June 21, 2013— -- Wendy and Tom Montgomery are devout Mormons from California who pounded on doors in 2008 to support the passage of Proposition 8, the state referendum that overturned the ruling that allowed same-sex couples to marry in California, and is now before the U.S. Supreme Court.
They did so not knowing that their now 14-year-old son, Jordan, was gay and would later contemplate suicide because of the church's steadfast belief that homosexuality is a sin that would cut him off from his family not only here on earth but in the afterlife.
"One of core tenets we believe in as Mormons is that the family is eternal in nature," Wendy Montgomery, 37, told ABCNews.com. "Our family units are really strong."
Raised in a conservative community in California, the mother of six children said she often heard things like "gay people are disgusting and immoral" and "AIDS is God's punishment for homosexuality."
"To be honest, before my son came out, I didn't know any other families who had gay kids," she said. "It's one of the things that's not talked about in my church, which makes it so much harder to deal with and know who to go to for help."
The Montgomery family's struggle to reconcile its faith with full acceptance of their son's sexual identity is at the heart of the video "Families Are Forever," which premieres at Frameline 37: the San Francisco International LGBT Film Festival this weekend.
The 20-minute piece is produced by the Family Acceptance Project at San Francisco State University, and is part of a planned series of short documentaries that depict the journey of ethnically and religiously diverse families to support their lesbian, gay, bisexual and transgender children.
LGBT youth are more likely to engage in at-risk behaviors, according to the Project, which provides discussion guides and materials for parents, educators and communities. These resources have been recognized as a "best practice" by the American Foundation for Suicide Prevention.
"We have identified 100 ways parents and caregivers can respond and show how that affects their risk for suicide or substance abuse or HIV, self-esteem and sense of the future," said Caitlin Ryan, director of the Project, which has been studying LGBT youth and their families for 12 years.
"What we found across religious groups in conflict with homosexuality is many parents feel like they have to choose between their child and their faith," she said. "We've seen a lot of LGBT kids out of their homes and on the streets. Research shows high levels of negative reactions to homosexuality and risk for suicidal behavior and a sense of hopelessness. Jordan's greatest fear is that he felt he would be thrown out."
Ryan said an analysis of adolescent studies shows that gay youth are three times more likely to report a suicide attempt and four times as likely to make a "medically serious" attempt than heterosexual youth.
A 2008 study in the journal Pediatrics suggests that acceptance, and even neutrality, about a child's sexual orientation rather than rejection, can reduce those rates. suggests that acceptance, and even neutrality, about a child's sexual orientation rather than rejection, can reduce those rates.
In the short video, Jordan, a dark-haired boy with guileless eyes, explains that before his parents found out he was gay, he had considered taking "lots pills. ..."
"I was mortified at the idea of being disowned by my parents," Jordan says in "Families Are Forever." "I was like, I do not want to be thrown out of my home. I definitely expected to be excommunicated and restricted from church. But I still wanted to be with the church, like, I'd grown up with it, it was my life … until now."

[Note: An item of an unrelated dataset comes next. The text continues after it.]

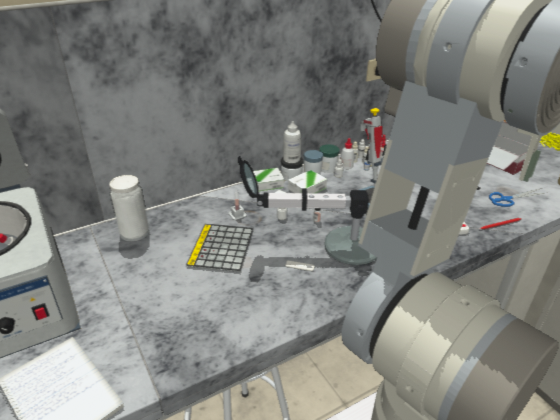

Until about age 13, Jordan had been the "happiest, most exuberant child," according to his mother, but then he began to withdraw from friends and family. Looking for answers, she found an entry in his journal describing his attraction to other boys, though he had never acted on those urges.

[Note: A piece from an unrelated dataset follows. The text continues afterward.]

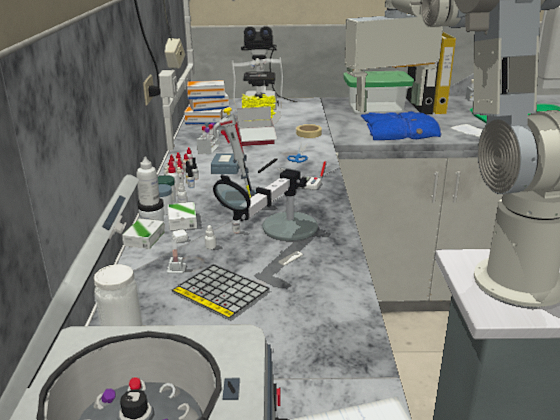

The discovery shook his mother to the core.
"I felt like what I saw his life would be – what I expected his life to be – as a Mormon boy was now gone," she says in the video. "I saw him preparing for a mission for our church – gone. I saw a temple wedding – gone. I saw him being a father – gone."

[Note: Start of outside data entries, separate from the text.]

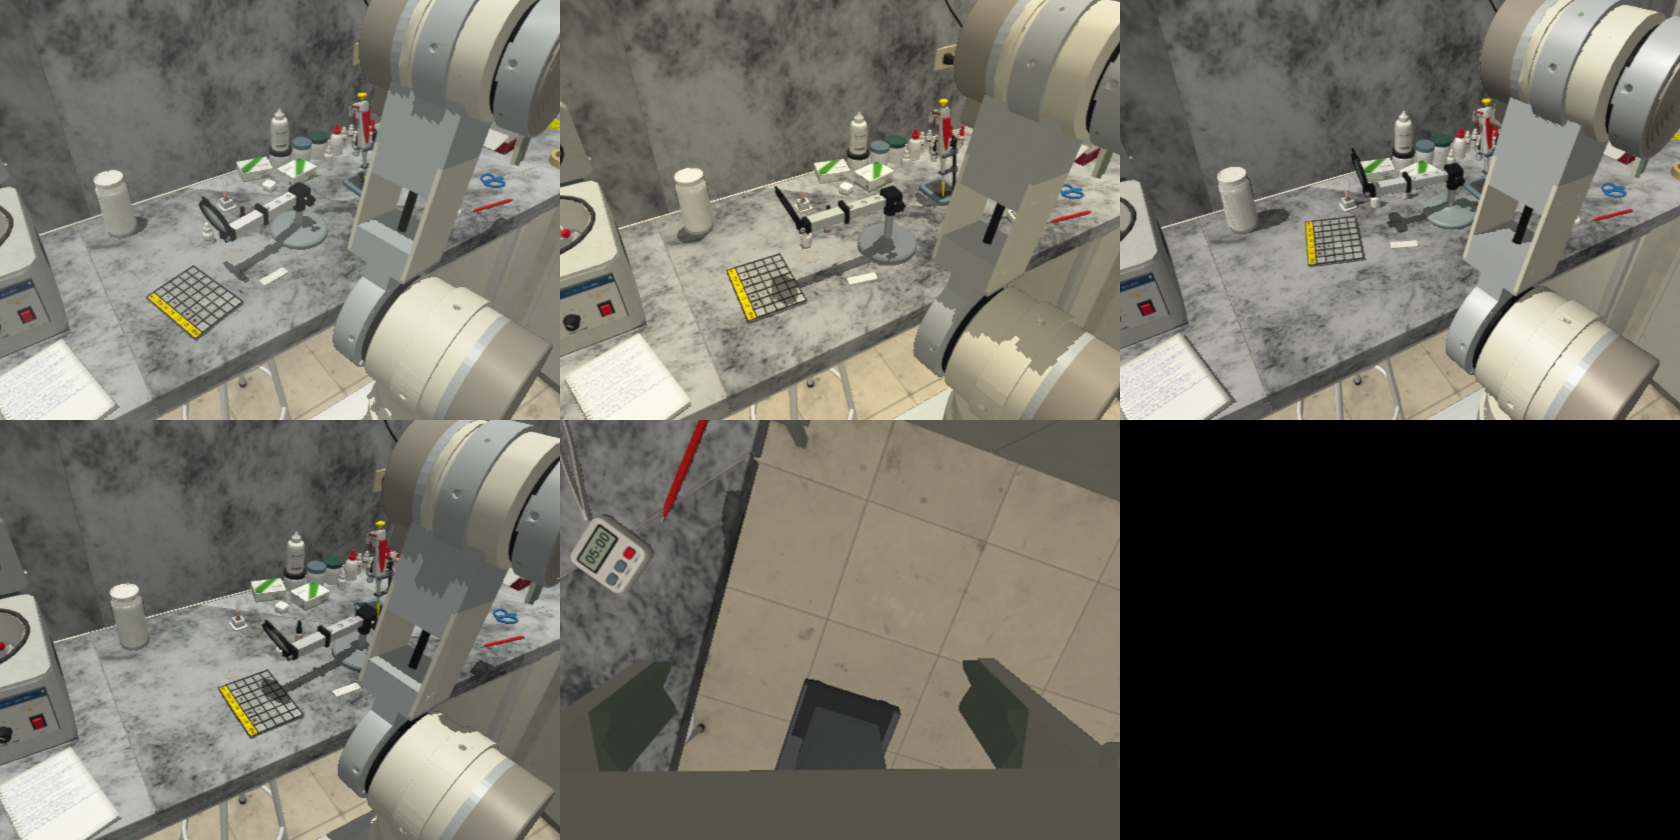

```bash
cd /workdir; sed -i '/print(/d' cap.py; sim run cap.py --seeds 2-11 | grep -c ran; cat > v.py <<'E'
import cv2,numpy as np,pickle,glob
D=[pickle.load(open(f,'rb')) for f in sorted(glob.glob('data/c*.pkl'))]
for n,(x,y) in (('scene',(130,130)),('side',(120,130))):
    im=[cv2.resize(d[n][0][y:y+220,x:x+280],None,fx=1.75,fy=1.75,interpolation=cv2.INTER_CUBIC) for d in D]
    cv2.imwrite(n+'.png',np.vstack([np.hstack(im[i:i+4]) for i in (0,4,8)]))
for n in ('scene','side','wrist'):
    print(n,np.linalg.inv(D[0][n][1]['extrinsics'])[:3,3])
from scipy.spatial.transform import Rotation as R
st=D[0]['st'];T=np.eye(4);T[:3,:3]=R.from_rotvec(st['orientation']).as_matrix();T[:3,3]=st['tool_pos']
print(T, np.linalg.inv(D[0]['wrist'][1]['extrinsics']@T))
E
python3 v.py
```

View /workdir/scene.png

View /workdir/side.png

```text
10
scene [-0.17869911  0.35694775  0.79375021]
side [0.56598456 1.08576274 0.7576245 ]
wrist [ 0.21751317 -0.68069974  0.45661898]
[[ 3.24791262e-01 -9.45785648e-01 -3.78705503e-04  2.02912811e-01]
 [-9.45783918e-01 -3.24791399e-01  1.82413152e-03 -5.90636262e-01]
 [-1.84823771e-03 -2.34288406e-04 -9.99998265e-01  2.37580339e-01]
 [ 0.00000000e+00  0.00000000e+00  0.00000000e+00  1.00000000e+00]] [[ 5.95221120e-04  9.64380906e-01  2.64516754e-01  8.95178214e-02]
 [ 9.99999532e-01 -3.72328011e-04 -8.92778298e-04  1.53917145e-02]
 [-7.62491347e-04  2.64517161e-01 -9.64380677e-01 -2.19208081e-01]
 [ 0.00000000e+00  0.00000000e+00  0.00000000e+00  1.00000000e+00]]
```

Suddenly their son's conflict and depression made sense to the Montgomerys. But the church's view on homosexuality confused her: "God views it as a sin," she says in "Families Are Forever." "But I looked at a boy who had never done anything wrong, a pure innocent child, no way sinning or choosing this."
After leaving the family for several days, Montgomery said she and her husband, after saying a prayer, sat closely on their bed, and asked Jordan directly "Are you struggling?"
"I could feel him start to tremble and he nodded," says Montgomery. "We sat that way for two hours, and I hugged him and said, 'Jordan, this changes nothing. … You are perfect in our eyes. ... We will figure this out.'"
With what for her was shocking news about her son, Montgomery said she became a "master researcher."
"There were times when I wasn't eating or sleeping," she said. "I needed to find answers to help him."
She first bought books from the Church of Jesus Christ of Latter-day Saints. She was told that her son's homosexuality was a "choice," a "popular thing to do," and a "phase" he would outgrow. "None of that applied to my son," she said.